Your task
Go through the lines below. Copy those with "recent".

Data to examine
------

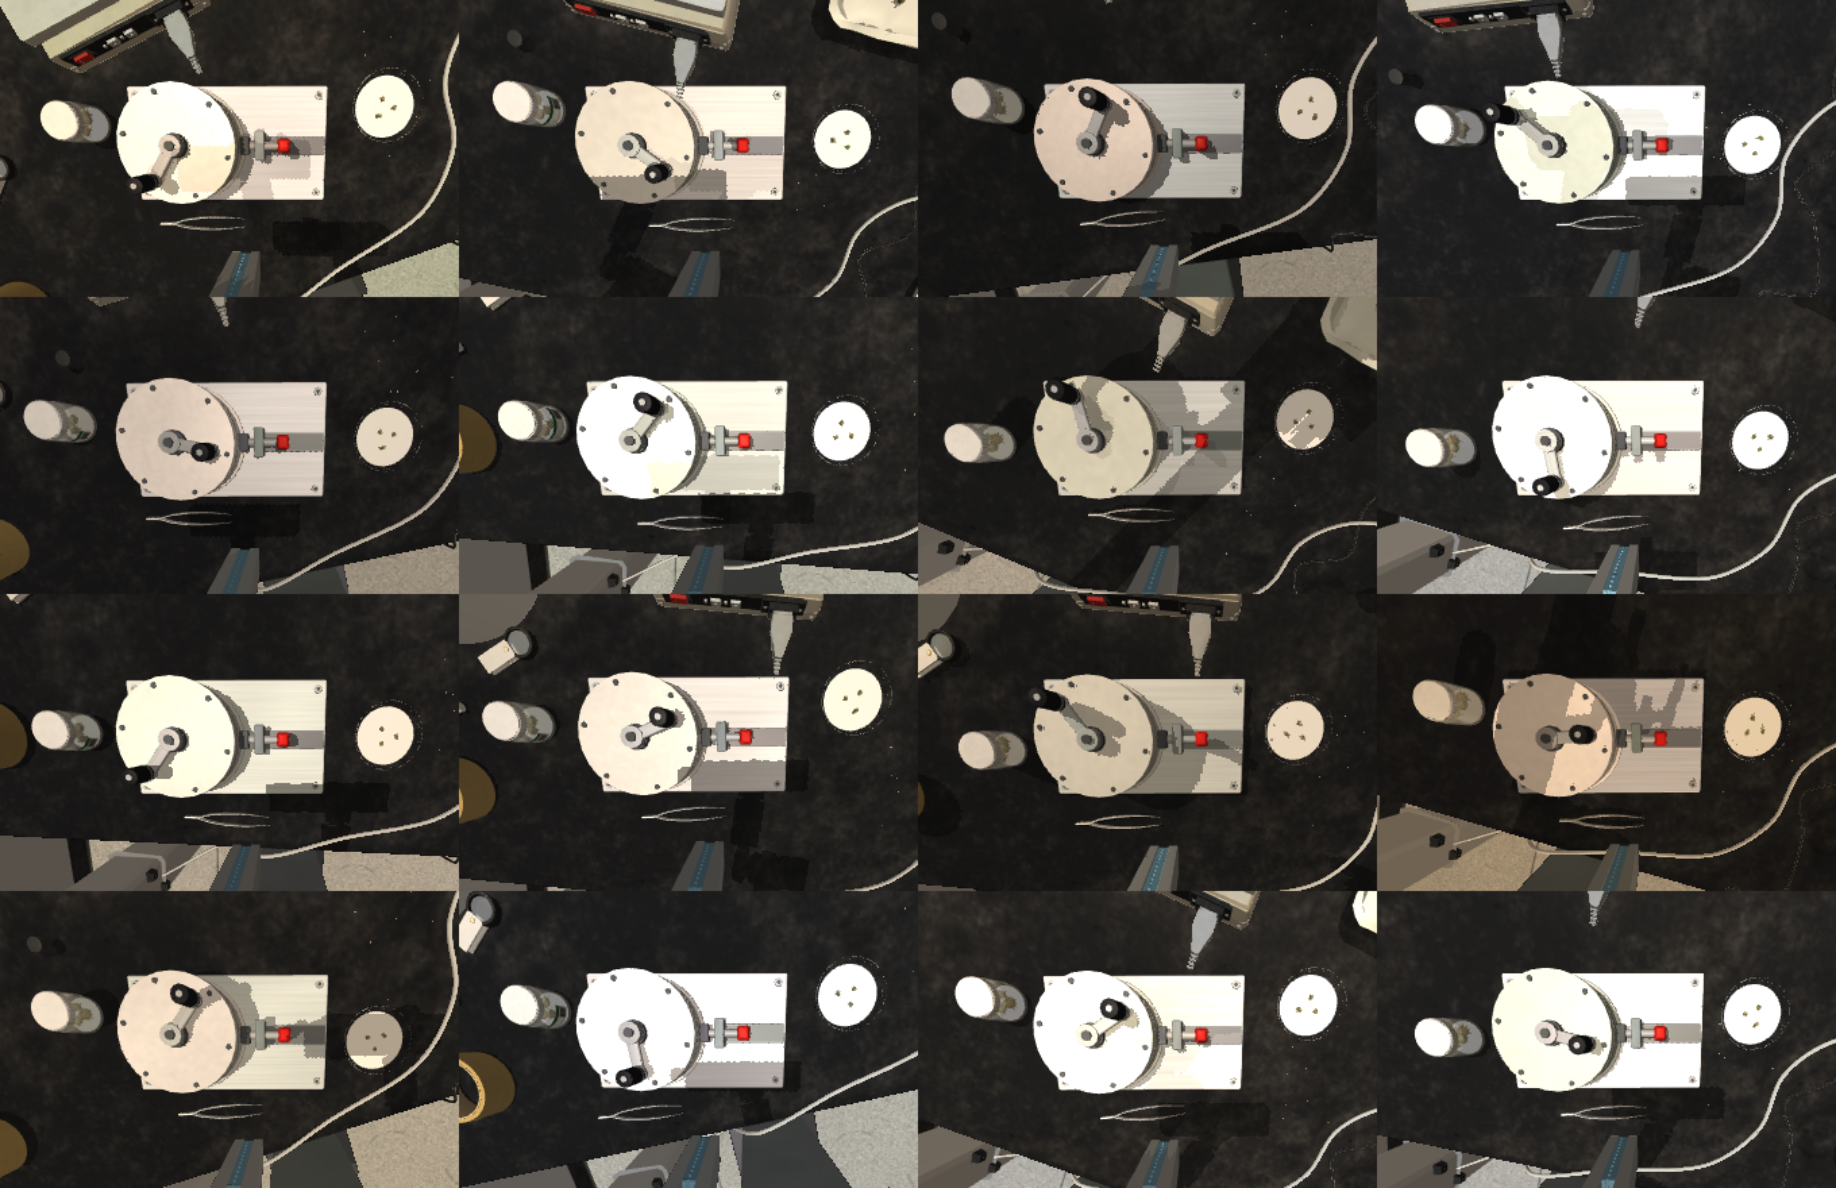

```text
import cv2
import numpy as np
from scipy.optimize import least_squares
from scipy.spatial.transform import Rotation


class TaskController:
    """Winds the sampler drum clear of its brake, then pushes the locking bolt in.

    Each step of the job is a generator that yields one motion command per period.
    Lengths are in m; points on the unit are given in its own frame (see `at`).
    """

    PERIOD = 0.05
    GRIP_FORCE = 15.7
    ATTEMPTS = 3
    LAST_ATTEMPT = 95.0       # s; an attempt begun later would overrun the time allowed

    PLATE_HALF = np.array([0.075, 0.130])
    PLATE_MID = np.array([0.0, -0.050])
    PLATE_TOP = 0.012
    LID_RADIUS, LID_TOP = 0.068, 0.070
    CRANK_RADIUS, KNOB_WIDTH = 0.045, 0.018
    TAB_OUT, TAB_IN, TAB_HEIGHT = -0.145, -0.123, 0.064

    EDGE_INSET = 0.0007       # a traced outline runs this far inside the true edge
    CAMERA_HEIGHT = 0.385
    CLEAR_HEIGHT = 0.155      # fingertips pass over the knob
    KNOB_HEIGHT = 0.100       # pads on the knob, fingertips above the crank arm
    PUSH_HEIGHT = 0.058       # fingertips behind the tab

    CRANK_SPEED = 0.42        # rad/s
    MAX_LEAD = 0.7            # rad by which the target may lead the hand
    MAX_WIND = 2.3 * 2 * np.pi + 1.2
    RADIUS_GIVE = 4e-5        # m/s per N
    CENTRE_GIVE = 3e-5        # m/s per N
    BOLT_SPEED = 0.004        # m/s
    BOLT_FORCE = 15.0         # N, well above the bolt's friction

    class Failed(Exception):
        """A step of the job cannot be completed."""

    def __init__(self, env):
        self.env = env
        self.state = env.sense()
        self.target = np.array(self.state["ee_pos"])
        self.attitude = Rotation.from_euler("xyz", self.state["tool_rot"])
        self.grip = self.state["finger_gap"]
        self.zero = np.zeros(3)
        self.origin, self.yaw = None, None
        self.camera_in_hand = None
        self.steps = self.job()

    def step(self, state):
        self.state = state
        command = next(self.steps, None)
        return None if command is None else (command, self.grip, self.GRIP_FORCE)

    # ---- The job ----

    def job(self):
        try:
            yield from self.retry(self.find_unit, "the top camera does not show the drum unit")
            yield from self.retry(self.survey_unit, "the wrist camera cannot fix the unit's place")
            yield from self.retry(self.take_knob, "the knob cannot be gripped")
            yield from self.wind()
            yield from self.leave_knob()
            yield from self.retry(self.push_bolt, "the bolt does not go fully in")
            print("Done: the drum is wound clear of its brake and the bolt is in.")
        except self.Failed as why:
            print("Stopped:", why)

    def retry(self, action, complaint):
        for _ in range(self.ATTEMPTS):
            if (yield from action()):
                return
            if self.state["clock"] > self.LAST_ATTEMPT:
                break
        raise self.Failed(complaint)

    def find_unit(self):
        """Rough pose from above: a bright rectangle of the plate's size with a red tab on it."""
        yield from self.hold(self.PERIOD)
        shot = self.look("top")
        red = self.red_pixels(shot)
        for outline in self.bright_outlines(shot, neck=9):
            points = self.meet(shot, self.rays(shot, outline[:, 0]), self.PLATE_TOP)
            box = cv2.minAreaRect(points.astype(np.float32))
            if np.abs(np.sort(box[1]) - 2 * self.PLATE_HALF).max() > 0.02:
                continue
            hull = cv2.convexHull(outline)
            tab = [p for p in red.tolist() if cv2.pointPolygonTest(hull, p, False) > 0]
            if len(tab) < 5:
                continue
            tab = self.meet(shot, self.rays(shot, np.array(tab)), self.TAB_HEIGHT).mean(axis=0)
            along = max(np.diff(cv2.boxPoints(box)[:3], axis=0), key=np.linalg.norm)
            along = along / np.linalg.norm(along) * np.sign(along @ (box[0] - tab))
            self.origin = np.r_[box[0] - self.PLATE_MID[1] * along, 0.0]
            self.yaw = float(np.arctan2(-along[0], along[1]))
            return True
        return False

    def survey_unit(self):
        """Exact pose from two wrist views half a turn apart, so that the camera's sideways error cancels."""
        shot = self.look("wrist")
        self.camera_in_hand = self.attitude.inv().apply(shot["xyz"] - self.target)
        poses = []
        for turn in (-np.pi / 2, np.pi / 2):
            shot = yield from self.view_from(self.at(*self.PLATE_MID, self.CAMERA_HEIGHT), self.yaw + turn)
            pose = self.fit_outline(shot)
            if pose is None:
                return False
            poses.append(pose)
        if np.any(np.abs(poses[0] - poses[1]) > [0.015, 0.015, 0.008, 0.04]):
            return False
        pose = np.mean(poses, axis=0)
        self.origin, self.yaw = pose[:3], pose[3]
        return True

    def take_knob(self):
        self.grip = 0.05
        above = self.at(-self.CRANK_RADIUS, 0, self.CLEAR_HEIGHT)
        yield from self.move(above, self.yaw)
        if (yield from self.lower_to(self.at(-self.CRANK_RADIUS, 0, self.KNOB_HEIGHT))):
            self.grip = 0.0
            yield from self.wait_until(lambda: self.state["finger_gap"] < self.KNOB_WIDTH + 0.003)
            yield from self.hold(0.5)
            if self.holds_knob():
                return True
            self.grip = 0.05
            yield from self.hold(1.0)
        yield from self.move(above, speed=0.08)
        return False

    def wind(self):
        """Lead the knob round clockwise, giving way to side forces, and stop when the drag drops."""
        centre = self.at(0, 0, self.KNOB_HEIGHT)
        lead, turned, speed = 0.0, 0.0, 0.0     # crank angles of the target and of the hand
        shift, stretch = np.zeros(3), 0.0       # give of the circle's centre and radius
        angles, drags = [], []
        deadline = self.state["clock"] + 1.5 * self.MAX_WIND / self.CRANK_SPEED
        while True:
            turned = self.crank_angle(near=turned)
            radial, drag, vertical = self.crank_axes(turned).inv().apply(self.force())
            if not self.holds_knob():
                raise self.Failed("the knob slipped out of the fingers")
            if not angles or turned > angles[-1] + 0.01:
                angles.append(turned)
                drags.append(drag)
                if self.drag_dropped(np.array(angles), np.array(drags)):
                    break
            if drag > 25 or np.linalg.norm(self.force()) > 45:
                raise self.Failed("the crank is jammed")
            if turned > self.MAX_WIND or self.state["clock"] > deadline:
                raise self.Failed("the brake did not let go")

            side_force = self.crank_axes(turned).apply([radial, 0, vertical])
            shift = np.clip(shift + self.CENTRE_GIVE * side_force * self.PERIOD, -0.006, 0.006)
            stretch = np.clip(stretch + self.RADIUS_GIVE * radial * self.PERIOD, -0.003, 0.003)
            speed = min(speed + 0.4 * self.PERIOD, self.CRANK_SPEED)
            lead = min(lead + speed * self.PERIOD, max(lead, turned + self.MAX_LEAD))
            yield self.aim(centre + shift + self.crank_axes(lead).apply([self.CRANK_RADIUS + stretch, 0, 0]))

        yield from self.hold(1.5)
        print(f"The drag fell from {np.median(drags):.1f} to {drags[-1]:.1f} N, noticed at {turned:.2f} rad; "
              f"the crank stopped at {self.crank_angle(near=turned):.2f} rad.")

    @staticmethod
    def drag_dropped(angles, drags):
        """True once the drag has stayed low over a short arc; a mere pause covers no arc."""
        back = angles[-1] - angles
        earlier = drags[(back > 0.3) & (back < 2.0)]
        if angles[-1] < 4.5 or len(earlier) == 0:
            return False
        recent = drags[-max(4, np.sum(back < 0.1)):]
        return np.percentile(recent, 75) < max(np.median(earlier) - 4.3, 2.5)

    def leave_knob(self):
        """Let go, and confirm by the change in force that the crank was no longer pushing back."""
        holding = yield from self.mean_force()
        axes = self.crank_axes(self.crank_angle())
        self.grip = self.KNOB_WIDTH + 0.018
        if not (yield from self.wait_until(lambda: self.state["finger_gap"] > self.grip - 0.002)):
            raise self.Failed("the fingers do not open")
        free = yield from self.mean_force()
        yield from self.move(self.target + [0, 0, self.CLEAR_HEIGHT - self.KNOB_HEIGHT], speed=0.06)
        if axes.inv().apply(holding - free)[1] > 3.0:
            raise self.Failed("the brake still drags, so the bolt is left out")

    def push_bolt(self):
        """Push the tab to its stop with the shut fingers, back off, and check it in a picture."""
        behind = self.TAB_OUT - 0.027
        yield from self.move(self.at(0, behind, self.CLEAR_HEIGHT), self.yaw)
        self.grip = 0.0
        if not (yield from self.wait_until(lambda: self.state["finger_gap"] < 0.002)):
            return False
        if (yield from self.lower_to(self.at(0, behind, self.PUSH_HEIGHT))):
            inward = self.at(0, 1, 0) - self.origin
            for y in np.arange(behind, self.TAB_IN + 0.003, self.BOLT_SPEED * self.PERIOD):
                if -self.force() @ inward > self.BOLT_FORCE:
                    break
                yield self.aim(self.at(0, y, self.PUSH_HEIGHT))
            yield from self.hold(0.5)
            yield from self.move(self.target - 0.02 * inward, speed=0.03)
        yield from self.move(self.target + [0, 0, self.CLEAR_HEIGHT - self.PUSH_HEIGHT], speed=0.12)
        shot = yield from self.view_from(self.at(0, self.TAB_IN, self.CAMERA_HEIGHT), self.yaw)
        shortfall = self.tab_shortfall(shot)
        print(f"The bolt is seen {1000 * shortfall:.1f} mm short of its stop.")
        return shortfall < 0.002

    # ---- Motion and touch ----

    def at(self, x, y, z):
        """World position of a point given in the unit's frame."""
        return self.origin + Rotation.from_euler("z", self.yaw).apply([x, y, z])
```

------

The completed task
        recent = drags[-max(4, np.sum(back < 0.1)):]
        return np.percentile(recent, 75) < max(np.median(earlier) - 4.3, 2.5)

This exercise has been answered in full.